長い。これの三分の一ほどで終わる予定が。あまり書けないなーなんて思っていたのに。私の予想はどうしてこうも当たらないのか。予想っつーか。計画性の無さっつーか。後半説明台詞多すぎたのが敗因か。うぎゃー。つかこれちゃんと書いてたらほぼオリジナルになってしまう。まあパラレルって時点でなんつーか。……うわーん!(泣くな)

タイトルは「ハナミズキ」から。HEY×3を見なければ書こうと思わなかった話です。歌自体は聴けませんでした。悔! え、CD買え? うーうううう。迷い中。それでなくても五月には多大な出費予定が……誕生日と母の日があるっちゅーのに。つーか今月もピンチ。先月の某のたんぜうびぷれじぇんとを買っとらんのです。まずひ。

本文を読めばわかる通り「お迎えです。」とすれやずの二重パロです。
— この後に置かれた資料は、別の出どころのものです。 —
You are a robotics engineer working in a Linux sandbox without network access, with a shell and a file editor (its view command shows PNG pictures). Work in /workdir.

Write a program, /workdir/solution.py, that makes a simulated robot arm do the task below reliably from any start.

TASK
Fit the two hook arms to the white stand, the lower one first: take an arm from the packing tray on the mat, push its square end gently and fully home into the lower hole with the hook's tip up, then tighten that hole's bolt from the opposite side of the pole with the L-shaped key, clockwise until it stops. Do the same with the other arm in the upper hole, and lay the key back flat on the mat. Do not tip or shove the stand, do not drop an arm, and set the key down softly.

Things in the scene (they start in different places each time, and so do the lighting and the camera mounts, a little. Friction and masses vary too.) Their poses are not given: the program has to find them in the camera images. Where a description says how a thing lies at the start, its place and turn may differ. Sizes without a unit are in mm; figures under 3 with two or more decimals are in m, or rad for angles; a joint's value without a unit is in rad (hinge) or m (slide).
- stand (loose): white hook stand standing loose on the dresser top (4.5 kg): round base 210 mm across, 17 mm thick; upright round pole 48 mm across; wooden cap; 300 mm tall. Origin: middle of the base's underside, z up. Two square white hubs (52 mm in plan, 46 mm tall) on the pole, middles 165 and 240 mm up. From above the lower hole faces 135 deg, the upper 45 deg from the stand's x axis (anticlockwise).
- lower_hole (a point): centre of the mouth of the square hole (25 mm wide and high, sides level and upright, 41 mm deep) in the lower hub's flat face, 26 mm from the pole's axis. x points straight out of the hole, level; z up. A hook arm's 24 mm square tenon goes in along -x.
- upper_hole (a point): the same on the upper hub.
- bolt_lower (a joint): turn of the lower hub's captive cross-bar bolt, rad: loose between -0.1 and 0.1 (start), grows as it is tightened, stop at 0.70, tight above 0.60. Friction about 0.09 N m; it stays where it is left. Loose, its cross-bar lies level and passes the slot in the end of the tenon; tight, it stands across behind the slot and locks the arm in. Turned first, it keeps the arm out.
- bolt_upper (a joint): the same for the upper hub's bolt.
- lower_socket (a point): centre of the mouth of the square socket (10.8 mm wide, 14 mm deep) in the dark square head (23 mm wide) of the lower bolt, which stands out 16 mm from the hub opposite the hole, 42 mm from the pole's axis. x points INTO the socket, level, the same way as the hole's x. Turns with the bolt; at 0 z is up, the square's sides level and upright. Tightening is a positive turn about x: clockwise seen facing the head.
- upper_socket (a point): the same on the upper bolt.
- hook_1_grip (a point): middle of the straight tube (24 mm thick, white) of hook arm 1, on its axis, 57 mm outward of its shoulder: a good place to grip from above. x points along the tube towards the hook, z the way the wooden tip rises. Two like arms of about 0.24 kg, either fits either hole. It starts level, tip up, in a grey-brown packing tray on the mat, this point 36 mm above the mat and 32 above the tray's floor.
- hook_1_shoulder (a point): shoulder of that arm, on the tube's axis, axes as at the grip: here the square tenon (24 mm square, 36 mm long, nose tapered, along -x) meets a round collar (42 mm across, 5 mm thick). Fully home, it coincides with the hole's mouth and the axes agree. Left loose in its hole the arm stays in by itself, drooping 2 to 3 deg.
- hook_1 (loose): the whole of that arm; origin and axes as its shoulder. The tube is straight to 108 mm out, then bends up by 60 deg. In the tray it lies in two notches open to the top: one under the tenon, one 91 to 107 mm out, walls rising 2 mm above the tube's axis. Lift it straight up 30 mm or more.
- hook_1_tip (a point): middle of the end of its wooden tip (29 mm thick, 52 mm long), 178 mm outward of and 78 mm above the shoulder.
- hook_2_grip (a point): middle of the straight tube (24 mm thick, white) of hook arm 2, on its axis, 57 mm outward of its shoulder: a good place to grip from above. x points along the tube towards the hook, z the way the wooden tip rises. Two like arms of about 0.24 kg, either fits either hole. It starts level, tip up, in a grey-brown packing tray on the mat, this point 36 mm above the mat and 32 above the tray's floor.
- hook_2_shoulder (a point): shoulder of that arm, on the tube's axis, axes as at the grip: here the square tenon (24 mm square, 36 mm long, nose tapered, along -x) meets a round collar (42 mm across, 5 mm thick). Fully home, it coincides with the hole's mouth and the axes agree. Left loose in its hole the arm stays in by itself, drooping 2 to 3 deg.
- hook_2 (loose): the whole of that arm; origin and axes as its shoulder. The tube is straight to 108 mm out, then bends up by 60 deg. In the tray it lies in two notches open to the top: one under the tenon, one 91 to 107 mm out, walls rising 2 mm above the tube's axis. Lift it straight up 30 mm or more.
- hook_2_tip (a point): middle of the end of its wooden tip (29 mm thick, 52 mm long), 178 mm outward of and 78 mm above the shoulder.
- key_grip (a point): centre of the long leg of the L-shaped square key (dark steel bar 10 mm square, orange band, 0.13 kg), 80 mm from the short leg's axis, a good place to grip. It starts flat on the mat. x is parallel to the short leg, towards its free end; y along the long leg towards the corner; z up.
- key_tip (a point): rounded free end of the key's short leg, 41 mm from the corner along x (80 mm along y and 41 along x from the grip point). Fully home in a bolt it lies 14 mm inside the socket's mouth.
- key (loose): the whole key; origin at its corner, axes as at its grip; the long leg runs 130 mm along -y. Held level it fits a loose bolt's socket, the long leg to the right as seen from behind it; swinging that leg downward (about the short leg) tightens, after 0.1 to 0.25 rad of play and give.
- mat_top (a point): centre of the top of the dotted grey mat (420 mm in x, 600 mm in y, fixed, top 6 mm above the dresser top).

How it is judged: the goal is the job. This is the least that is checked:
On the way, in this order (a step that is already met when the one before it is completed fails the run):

キャラの性格(及び性別)は横に置いといて、一部の人間関係のみに注目してパロってみました。ナベ→赤法師、ゆずちゃん→魔剣士、さっちゃん(笑)→リナ(検索除けのため一部名前表記を変えてます)という配役で赤法師×リナバージョンを書いてみました。この漫画、いろんなカップリングで書けそうです。とゆことで書きたくなったら別のキャラを当てはめたりして遊ぼうと思います(笑)。とりあえづ予定としては剣士×姫。ネタバレしない方がいいのかな。んでは書く日をお楽しみにと言って逃げます(オイ)。

書いてる内に長くなり前後のつじつま合わせに苦労しました。なんか変だ矛盾があるぞと思ったら教えて下さい。(^^;)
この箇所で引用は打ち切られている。